The shift reflects a growing belief among major financial institutions that the worst of the inflation surge has passed. The RBA's rate increases have done their job, the thinking goes, and continuing to hold rates at elevated levels risks unnecessary damage to economic growth. The banks' economists expect the RBA to remain on hold at its June meeting, with no further hikes this year.
But not everyone agrees. Westpac stands apart, maintaining its forecast that the RBA will raise rates again in August and September before pausing. Westpac's chief economist, Luci Ellis, predicts inflation will peak at 4.7 percent late this year—lower than her previous estimate but still above what the RBA itself is now forecasting. Westpac sees no rate cuts arriving until 2028, a full year later than the consensus view.
Financial markets, meanwhile, are betting differently still.
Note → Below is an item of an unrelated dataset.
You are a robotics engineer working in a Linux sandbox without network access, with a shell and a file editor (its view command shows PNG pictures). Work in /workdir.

Traders are pricing in a greater than 50 percent chance of a rate hike within the next twelve months, suggesting they remain skeptical that the RBA will hold steady as the banks expect. This divergence between bank economists, the central bank's own guidance, and market expectations creates genuine uncertainty about what the RBA will actually do. The central bank faces pressure from multiple directions: inflation that remains sticky, growth that is slowing, and financial markets that expect more tightening even as major banks argue the time for cuts is approaching. How the RBA navigates these competing signals over the coming months will shape borrowing costs for millions of Australian households and businesses.
Notable Quotes
Inflation is still too high and is set to rise further before it falls. That being said, the RBA has already taken significant action to deal with this surge in inflation—and, critically, the action is working.— Paul Bloxham, HSBC economist
The Hearth Conversation Another angle on the story
Why did three banks suddenly change their minds about rates at the same time?
They're reading the same data—inflation is still high, but the RBA's rate increases are actually working to bring it down. The question shifted from "will rates keep rising" to "when do we start cutting."
But Westpac disagrees. What do they see that the others don't?
They think inflation will stay elevated longer. At 4.7 percent, it's still well above the RBA's comfort zone. They're being more cautious about declaring victory too early.
And the financial markets are betting on another hike. Who's right—the banks or the traders?
That's the tension. Markets are pricing in risk the banks think is fading. It's possible both are right in different ways—rates might go up once more before the cuts begin, even if the overall trend is toward lower rates.
What does this mean for someone with a mortgage?
If the banks are right, your rate will stop climbing soon and start falling by the middle of next year. If Westpac is right, you're waiting another year longer. Either way, the era of rising rates is ending.
How confident are these forecasts?
Confident enough that three major banks moved their official positions. But the fact that markets still expect a hike shows there's real uncertainty. Economic forecasting is always provisional.